En France, seules les voitures ayant obtenu un avis positif après contrôle technique sont autorisées à circuler. Obligatoire pour les automobiles de quatre ans ou plus, il est important d’effectuer cette opération tous les deux ans. En cas d’omission, les conducteurs peuvent se voir attribuer des sanctions, telles qu’une amende de 135 euros.

Sur les routes françaises, de nombreux véhicules roulent encore, même à défaut de contrôle technique à jour. D'après le Conseil national des automobilistes, cette infraction concerne environ 500 000 voitures. Pourtant, elle est passible de 135 euros d'amende, qui peut être assortie de l'immobilisation de la voiture. Une sanction pouvant être décidée par les policiers ou les gendarmes, qui confisqueront alors la carte grise du véhicule.

Concernant le contrôle technique, aucun seuil maximal ou minimal de tarif n'a jamais été défini. Toutefois, il coûte approximativement 50 euros. Depuis juillet 2019, cette procédure contrôle aussi si l'automobile respecte les normes souhaitées par l'Exécutif en matière de rejets polluants.


Amoindrir les véhicules circulant sans contrôle technique valide

Le but de cette mesure consiste à ostraciser les modèles les moins respectueux de l'environnement des routes de France. Un objectif qui risque donc d'entraîner quelques retombées chez les courtiers en assurance auto pas cher.

Sur le même sujet, le gouvernement souhaite diminuer autant que possible le nombre de véhicules roulant sans contrôle technique valable. Ainsi, il souhaite ajouter une nouvelle fonctionnalité aux radars. Ces instruments devraient pouvoir dévoiler la date du dernier contrôle technique d'une voiture après analyse de sa plaque d'immatriculation . Si celui-ci remonte à plus de deux ans, les utilisateurs s'exposent à des sanctions.

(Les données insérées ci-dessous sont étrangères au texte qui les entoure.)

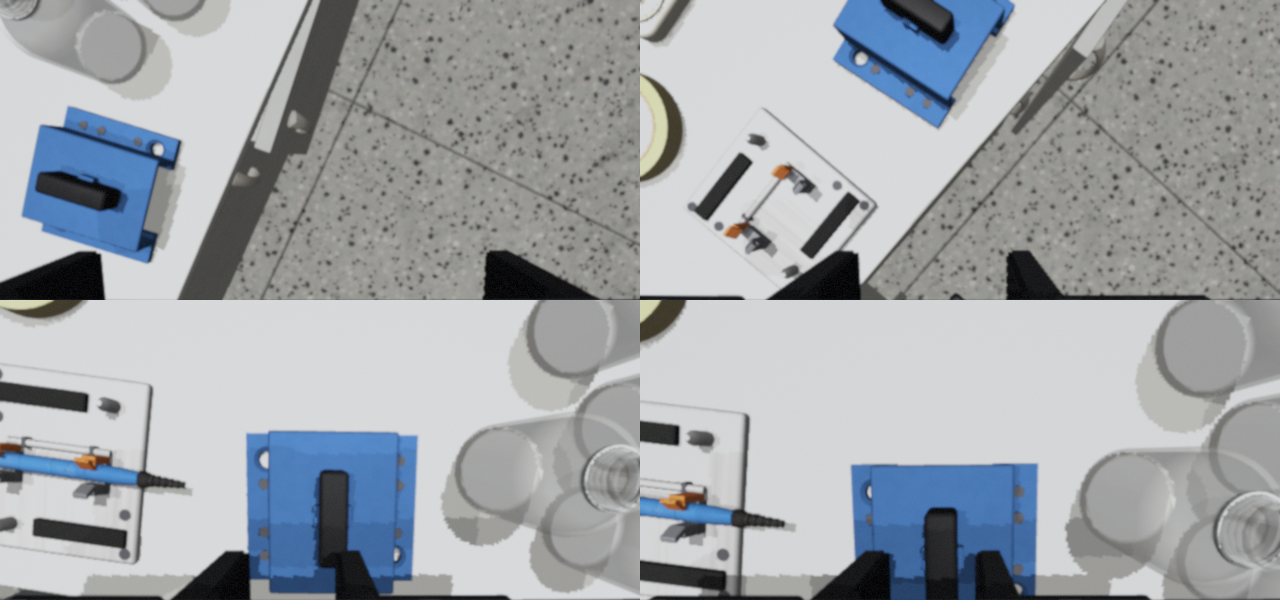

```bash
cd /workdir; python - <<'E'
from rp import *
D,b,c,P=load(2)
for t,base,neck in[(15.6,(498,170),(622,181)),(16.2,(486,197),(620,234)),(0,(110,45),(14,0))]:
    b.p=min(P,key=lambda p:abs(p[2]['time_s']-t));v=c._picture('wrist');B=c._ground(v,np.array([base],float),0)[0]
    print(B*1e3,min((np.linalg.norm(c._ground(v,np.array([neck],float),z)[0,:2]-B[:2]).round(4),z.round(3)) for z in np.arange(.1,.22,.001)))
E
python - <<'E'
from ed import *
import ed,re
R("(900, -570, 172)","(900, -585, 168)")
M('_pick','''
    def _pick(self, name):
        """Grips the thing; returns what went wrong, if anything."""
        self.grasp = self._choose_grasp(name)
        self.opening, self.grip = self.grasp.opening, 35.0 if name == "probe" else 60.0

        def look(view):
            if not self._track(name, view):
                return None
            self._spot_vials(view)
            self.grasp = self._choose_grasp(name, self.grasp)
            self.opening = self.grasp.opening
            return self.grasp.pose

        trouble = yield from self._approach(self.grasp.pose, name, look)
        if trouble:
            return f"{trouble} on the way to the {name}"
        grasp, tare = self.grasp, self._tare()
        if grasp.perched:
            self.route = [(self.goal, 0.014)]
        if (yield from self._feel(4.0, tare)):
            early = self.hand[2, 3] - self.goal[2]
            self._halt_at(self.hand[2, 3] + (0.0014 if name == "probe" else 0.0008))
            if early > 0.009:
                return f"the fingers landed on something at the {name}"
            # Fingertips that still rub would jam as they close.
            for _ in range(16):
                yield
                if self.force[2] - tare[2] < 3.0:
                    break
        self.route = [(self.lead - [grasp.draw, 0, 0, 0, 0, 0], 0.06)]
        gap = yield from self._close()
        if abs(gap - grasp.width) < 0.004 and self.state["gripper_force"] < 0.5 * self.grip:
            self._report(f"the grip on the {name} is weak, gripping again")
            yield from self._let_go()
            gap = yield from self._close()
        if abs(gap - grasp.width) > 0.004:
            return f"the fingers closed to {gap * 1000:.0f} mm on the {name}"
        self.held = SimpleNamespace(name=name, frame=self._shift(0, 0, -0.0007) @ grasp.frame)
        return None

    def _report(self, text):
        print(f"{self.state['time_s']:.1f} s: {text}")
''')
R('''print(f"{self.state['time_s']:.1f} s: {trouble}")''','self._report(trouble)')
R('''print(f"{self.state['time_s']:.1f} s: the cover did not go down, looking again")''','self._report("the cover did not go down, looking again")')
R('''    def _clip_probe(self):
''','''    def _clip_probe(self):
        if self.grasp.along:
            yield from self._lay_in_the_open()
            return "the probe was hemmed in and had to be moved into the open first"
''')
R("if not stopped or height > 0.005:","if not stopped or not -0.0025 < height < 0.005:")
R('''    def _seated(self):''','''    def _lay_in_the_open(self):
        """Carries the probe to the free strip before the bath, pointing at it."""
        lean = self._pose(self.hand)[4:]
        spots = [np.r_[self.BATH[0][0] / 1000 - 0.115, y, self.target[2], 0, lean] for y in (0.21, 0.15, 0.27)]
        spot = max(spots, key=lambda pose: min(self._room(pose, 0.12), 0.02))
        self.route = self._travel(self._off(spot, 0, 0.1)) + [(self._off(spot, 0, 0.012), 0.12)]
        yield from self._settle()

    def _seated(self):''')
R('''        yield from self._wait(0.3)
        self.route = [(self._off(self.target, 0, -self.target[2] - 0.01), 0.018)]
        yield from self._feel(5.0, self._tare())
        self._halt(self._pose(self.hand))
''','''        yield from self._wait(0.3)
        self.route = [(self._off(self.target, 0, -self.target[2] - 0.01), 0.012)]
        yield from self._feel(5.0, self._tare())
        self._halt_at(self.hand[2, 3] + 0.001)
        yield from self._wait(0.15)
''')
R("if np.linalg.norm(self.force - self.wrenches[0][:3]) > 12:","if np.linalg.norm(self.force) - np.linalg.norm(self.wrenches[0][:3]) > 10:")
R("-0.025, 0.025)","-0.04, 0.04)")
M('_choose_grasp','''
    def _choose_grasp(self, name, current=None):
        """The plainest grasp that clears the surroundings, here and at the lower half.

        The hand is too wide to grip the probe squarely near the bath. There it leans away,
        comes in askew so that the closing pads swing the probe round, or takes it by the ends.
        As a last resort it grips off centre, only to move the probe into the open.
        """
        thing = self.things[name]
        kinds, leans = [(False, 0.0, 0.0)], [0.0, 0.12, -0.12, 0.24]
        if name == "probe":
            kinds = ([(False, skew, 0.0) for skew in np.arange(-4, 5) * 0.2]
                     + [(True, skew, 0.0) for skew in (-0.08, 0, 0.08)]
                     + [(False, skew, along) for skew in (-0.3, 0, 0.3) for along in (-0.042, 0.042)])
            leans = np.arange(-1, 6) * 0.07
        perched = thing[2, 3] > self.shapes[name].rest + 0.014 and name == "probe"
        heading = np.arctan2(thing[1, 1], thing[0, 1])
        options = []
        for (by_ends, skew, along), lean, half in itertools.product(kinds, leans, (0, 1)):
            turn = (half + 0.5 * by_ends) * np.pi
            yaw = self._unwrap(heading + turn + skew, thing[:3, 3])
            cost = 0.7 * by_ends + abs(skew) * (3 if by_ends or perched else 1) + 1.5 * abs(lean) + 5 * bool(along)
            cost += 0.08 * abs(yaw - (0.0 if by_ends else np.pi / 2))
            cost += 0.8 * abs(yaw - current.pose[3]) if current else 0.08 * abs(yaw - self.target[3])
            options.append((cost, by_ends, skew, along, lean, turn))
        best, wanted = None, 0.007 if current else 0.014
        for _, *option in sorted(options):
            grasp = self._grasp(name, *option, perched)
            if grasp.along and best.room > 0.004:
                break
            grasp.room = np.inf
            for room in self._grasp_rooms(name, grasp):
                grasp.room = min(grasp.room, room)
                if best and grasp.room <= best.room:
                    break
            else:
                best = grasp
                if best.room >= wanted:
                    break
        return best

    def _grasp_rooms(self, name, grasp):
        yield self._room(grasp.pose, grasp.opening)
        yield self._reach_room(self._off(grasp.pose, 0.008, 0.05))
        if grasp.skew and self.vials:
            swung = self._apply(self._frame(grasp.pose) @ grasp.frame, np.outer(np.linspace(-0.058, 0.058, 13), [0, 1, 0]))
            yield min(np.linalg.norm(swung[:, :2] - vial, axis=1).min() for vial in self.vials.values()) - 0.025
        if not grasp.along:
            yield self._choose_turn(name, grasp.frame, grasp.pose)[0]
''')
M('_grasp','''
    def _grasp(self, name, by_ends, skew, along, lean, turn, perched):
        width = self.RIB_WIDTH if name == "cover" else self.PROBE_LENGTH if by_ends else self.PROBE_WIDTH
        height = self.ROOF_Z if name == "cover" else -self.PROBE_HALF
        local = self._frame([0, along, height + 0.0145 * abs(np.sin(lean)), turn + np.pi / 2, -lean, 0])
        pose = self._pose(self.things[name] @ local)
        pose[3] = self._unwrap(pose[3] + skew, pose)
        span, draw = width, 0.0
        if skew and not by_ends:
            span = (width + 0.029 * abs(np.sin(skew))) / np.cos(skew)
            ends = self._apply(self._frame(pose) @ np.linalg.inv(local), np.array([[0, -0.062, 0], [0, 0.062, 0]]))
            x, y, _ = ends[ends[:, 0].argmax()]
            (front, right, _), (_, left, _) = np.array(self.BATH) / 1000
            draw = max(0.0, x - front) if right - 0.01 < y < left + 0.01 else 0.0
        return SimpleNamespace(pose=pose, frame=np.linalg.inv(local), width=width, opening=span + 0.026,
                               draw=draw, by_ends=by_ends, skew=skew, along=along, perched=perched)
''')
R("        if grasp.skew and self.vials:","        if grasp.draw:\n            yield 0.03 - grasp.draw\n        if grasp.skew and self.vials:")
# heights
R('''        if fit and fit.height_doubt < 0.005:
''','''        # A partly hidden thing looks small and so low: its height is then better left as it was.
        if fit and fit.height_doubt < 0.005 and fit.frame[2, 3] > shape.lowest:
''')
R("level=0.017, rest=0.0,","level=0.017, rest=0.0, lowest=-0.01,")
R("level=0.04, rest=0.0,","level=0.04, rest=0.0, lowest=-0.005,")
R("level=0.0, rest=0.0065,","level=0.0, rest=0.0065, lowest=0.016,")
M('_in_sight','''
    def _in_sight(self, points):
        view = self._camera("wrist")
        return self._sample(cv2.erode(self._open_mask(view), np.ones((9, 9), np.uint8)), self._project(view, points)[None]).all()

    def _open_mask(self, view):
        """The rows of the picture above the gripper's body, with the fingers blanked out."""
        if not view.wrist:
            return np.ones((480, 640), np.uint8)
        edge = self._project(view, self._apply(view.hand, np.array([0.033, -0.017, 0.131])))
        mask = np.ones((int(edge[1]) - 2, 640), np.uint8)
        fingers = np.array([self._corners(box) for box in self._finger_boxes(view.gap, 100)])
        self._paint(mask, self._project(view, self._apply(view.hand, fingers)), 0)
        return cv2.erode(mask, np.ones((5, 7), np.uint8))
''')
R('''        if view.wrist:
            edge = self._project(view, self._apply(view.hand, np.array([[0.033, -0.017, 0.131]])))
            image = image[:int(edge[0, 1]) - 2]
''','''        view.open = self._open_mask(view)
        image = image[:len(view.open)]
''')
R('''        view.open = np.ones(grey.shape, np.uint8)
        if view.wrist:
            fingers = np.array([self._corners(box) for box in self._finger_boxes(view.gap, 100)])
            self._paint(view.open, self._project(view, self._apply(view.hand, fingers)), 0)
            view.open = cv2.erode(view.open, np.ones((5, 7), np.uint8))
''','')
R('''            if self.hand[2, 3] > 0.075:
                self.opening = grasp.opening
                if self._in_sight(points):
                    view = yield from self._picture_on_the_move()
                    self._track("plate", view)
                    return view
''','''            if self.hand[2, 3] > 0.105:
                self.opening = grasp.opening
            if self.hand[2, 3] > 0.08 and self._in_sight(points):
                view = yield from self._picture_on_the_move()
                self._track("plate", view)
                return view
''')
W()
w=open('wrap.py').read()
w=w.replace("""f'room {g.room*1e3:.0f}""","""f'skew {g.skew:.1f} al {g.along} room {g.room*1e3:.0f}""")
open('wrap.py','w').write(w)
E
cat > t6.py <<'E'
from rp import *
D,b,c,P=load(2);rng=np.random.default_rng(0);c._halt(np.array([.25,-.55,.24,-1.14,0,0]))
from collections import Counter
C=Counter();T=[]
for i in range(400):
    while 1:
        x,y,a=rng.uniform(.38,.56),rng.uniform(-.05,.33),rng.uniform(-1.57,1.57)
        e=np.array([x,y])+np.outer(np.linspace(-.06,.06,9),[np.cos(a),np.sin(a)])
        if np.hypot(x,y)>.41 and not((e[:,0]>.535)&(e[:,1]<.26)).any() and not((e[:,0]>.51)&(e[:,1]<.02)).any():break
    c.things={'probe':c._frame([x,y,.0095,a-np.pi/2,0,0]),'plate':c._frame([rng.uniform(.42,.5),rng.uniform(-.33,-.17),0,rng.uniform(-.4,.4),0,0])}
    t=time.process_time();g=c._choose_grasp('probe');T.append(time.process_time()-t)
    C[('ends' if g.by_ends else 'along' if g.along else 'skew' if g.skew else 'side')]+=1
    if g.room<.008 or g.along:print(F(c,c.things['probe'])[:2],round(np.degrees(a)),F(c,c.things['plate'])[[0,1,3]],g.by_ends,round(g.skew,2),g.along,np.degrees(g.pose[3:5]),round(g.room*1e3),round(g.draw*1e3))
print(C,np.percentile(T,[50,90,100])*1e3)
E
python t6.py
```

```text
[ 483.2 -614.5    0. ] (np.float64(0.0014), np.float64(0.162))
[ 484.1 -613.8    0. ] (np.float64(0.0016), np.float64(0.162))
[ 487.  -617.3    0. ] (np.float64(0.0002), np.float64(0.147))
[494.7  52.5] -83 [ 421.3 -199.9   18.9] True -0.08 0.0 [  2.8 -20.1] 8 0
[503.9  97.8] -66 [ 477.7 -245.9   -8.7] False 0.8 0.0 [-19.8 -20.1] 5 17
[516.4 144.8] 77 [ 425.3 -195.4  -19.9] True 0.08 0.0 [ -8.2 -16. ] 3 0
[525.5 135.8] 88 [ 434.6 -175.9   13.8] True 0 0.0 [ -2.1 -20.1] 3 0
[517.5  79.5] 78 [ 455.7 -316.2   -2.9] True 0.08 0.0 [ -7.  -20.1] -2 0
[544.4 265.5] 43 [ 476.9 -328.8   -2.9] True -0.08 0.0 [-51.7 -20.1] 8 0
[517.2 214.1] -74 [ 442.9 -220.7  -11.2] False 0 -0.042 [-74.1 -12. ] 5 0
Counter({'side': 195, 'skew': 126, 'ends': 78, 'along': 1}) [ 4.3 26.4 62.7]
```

Relativement à cette nouvelle règle, les radars ne pourront examiner que les plaques des automobiles qui enfreignent déjà la loi. Et ce à cause de l'allure à laquelle leurs propriétaires roulent, entre autres. Comme pour le téléphone ou la ceinture, ces transgressions seront inspectées ultérieurement. D'abord, le radar doit avoir estimé comme non réglementaire la vitesse . La détention d'un contrôle technique en retard devrait donc intervenir en tant que seconde couche de punition.

Garantir la sûreté des usagers de la route

Pour mémoire, les véhicules de quatre ans ou plus doivent inévitablement faire l'objet d'un contrôle technique tous les deux ans . Cet impératif permet d'observer si l'automobile peut toujours circuler sans exposer les autres utilisateurs de la route à un danger. Durant le test, le centre spécialisé qui décerne ou non le contrôle technique vérifie, entre autres :

  • Les ceintures ;
  • Les phares ;
  • Le châssis ;
  • Les freins.

Le long des routes dans l'Hexagone, les radars deviennent de plus en plus nombreux. Ces dernières années, leur exploitation s'est étendue alors que leur vocation première doit contribuer à éradiquer les excès de vitesse. À souligner que ces outils peuvent détecter :

  • La consultation d'un téléphone au volant par le conducteur ;
  • Le bouclage ou non de la ceinture.

Toutefois, Damien Pichereau a réclamé à ce que l'utilisation de ceux-ci soit davantage élargie dans le futur. Le député de la Sarthe souhaite qu'ils puissent être capables de voir si l'automobile en infraction possède un contrôle technique valable.